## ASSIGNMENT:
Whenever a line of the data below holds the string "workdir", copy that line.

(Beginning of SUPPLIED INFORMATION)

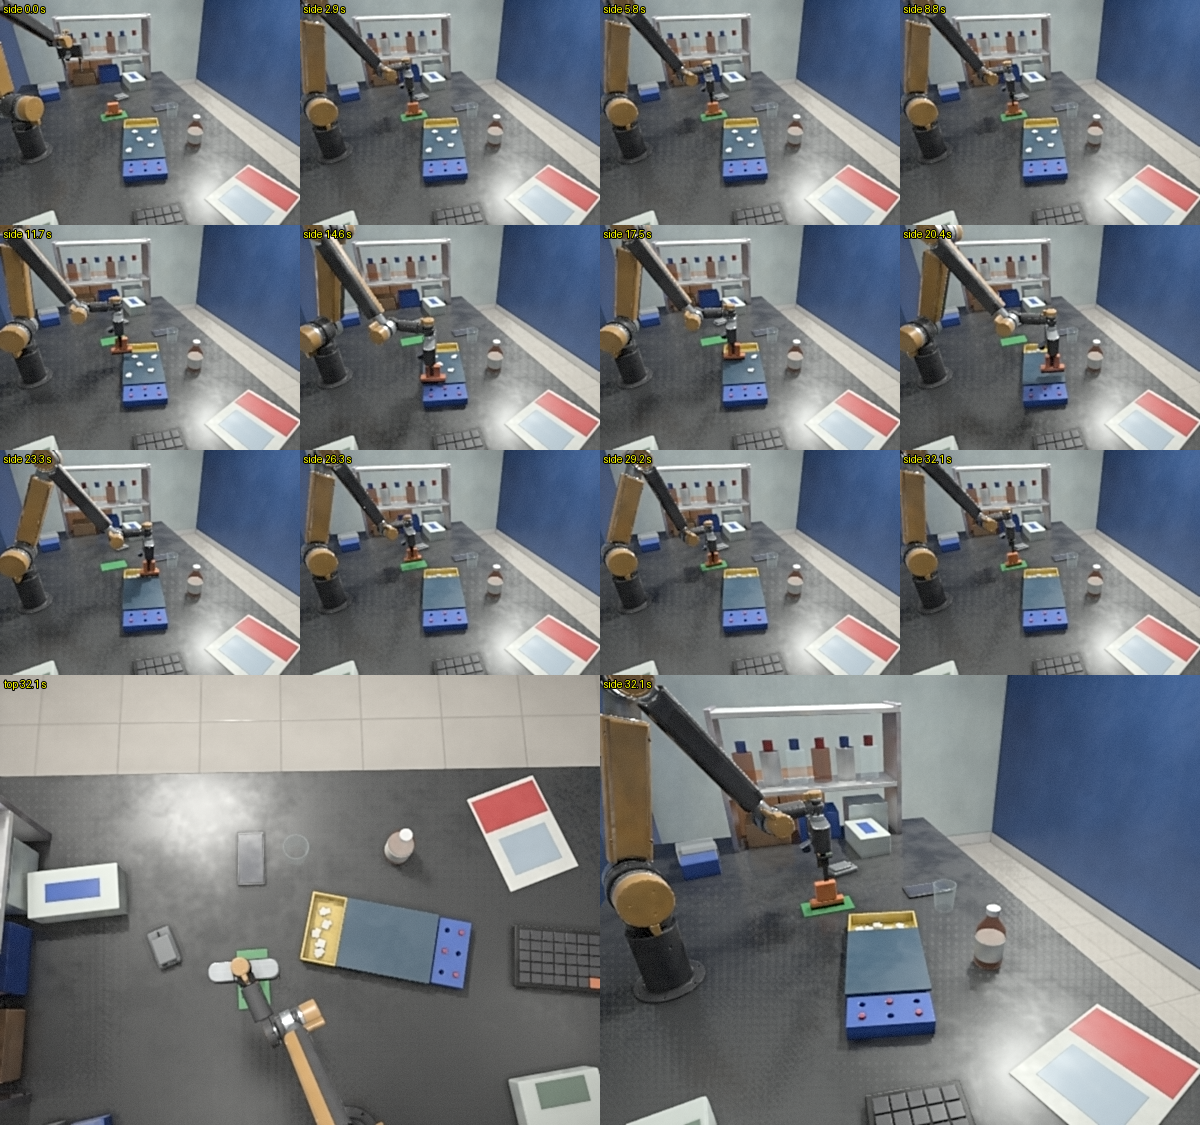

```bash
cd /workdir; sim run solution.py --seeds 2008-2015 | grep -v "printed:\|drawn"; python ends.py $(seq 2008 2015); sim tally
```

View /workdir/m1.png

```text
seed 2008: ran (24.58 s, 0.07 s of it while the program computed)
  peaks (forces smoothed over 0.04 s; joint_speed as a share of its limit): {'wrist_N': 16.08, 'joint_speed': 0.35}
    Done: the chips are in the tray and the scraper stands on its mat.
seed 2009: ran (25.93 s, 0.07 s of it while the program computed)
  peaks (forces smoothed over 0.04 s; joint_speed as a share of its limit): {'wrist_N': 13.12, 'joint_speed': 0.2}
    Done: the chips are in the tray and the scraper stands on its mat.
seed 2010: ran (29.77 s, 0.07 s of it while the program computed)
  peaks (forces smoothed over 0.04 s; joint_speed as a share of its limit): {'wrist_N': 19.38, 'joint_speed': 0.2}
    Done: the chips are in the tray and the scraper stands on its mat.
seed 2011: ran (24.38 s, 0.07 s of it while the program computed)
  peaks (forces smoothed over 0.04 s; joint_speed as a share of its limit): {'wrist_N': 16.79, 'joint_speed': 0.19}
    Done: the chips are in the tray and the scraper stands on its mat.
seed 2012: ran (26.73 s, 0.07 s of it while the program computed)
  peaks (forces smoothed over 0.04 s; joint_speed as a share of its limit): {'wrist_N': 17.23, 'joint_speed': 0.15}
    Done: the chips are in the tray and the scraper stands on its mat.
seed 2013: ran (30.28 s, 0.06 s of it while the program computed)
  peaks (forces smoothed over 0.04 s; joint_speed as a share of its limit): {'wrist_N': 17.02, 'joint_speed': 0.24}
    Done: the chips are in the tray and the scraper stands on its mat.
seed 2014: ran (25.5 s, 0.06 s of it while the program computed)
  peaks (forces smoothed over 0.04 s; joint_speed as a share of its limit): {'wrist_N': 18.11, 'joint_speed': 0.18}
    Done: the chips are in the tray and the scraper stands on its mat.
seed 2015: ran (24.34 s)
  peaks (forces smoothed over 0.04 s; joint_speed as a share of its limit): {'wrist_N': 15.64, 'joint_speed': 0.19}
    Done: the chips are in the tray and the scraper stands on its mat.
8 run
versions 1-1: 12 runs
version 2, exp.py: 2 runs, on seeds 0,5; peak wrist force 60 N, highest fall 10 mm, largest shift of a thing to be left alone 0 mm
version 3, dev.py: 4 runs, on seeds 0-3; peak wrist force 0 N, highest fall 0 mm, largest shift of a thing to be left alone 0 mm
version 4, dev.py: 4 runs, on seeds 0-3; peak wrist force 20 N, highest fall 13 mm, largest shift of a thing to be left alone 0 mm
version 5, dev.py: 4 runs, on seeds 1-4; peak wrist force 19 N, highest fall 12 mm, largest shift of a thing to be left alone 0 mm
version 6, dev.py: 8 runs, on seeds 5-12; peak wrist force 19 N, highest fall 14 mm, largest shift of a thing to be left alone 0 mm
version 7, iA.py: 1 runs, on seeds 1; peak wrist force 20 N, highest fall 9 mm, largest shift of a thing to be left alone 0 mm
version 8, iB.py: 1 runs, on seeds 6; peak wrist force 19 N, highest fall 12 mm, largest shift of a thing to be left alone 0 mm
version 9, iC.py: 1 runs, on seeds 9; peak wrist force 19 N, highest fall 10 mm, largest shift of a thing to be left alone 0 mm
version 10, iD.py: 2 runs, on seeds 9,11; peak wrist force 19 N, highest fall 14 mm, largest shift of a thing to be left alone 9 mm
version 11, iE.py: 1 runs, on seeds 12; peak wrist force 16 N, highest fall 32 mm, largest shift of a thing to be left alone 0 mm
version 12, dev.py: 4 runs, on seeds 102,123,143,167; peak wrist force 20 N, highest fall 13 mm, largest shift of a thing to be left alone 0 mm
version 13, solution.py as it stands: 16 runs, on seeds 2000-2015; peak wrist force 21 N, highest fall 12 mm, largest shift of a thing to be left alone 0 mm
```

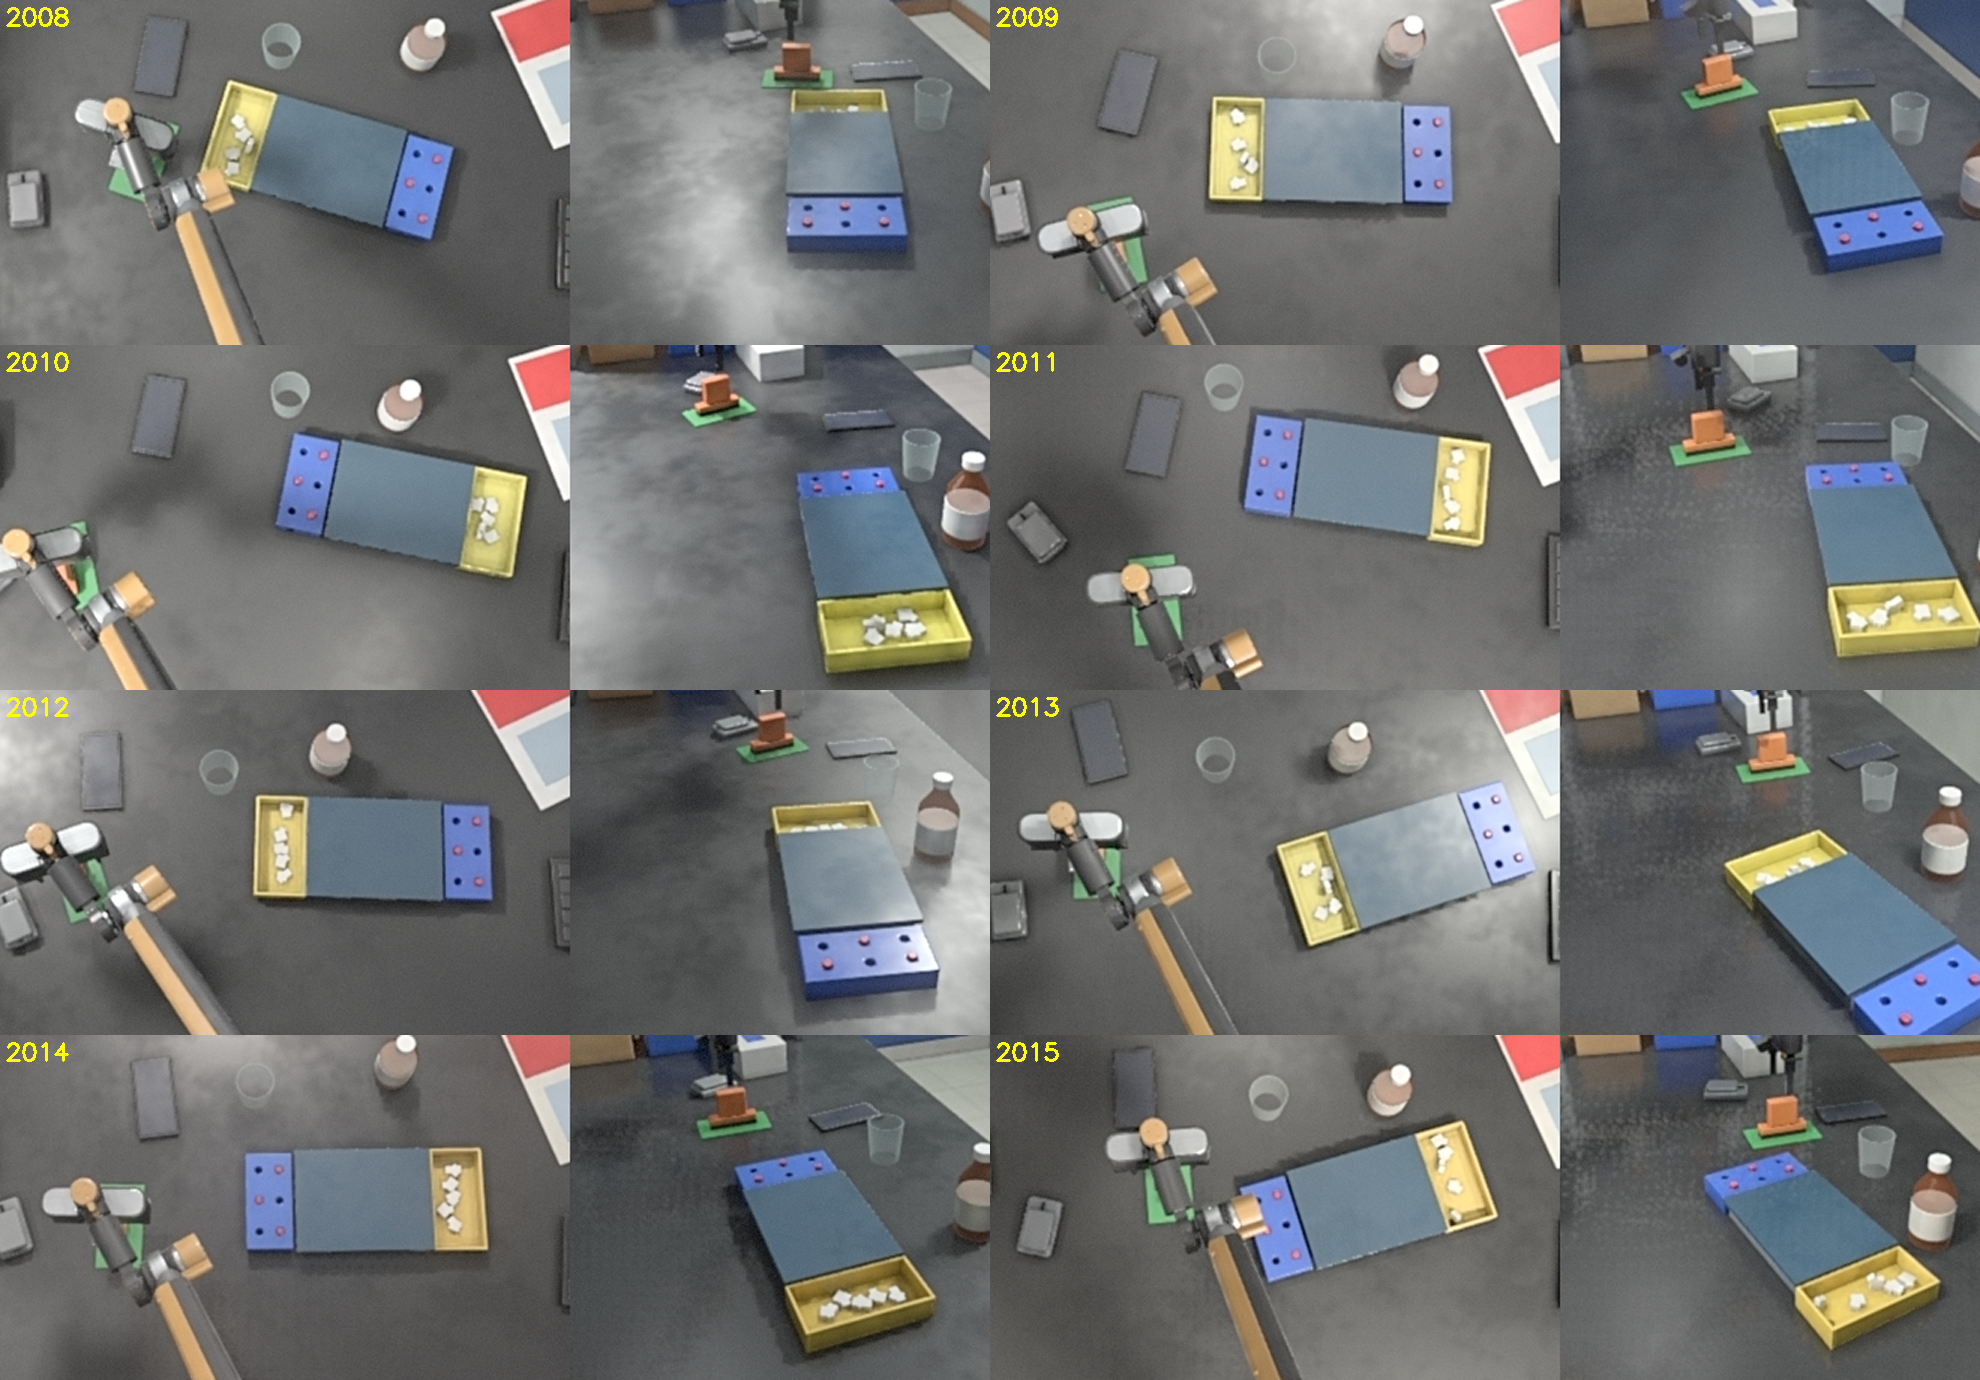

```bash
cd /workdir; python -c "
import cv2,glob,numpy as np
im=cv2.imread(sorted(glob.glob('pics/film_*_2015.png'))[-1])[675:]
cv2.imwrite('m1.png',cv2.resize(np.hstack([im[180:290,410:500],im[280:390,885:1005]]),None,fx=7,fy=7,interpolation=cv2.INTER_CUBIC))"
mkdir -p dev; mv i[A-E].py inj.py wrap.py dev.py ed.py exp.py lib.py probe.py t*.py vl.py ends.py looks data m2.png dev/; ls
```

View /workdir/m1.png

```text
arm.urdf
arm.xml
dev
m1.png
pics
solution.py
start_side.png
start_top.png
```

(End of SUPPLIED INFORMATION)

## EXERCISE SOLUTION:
cd /workdir; sim run solution.py --seeds 2008-2015 | grep -v "printed:\|drawn"; python ends.py $(seq 2008 2015); sim tally
View /workdir/m1.png
cd /workdir; python -c "
View /workdir/m1.png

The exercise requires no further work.